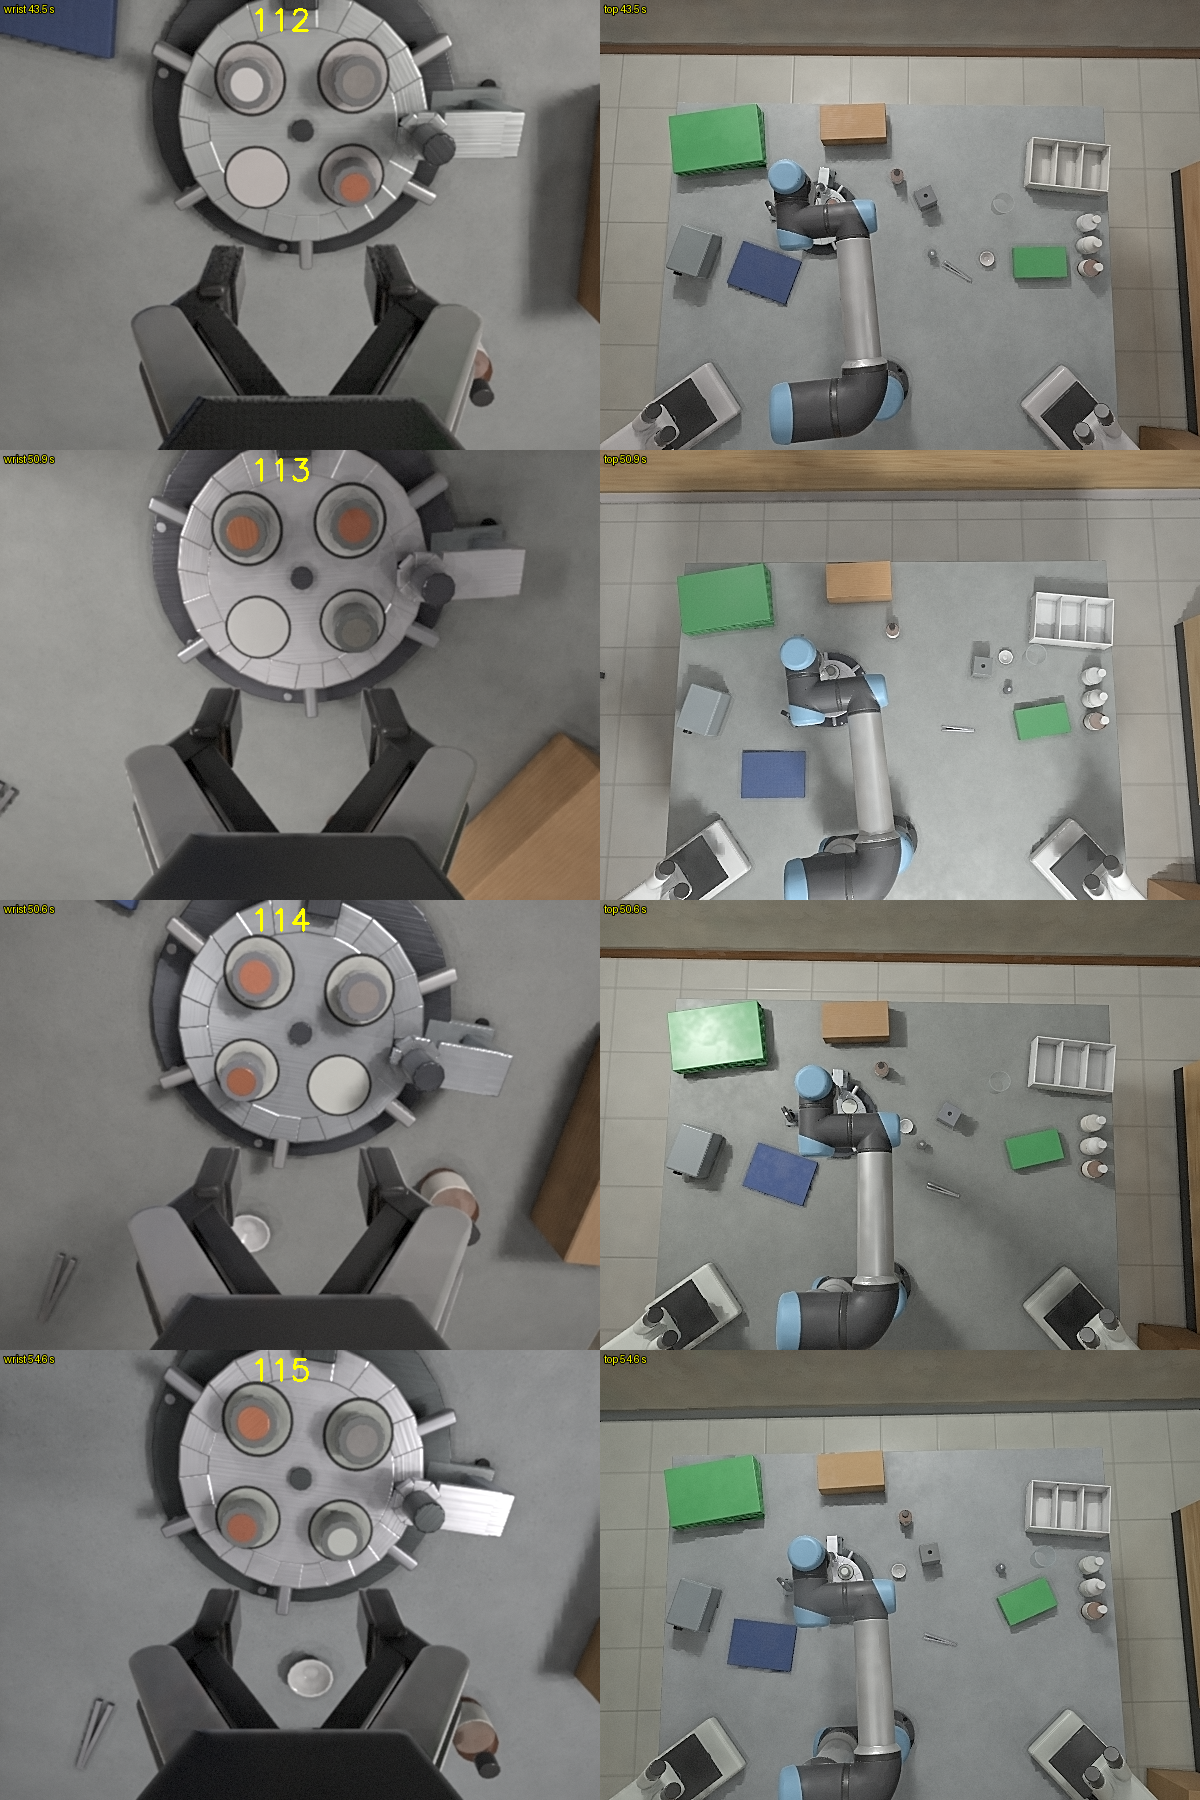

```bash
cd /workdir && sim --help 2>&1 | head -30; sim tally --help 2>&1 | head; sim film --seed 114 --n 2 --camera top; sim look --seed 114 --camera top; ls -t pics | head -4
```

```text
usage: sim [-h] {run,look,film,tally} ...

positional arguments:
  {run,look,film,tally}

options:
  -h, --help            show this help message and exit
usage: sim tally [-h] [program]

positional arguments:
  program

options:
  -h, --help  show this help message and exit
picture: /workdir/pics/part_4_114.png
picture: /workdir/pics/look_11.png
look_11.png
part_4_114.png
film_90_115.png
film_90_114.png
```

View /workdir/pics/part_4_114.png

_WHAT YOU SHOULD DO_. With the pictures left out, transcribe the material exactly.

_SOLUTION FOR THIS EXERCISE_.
```bash
cd /workdir && sim --help 2>&1 | head -30; sim tally --help 2>&1 | head; sim film --seed 114 --n 2 --camera top; sim look --seed 114 --camera top; ls -t pics | head -4
```

```text
usage: sim [-h] {run,look,film,tally} ...

positional arguments:
  {run,look,film,tally}

options:
  -h, --help            show this help message and exit
usage: sim tally [-h] [program]

positional arguments:
  program

options:
  -h, --help  show this help message and exit
picture: /workdir/pics/part_4_114.png
picture: /workdir/pics/look_11.png
look_11.png
part_4_114.png
film_90_115.png
film_90_114.png
```

View /workdir/pics/part_4_114.png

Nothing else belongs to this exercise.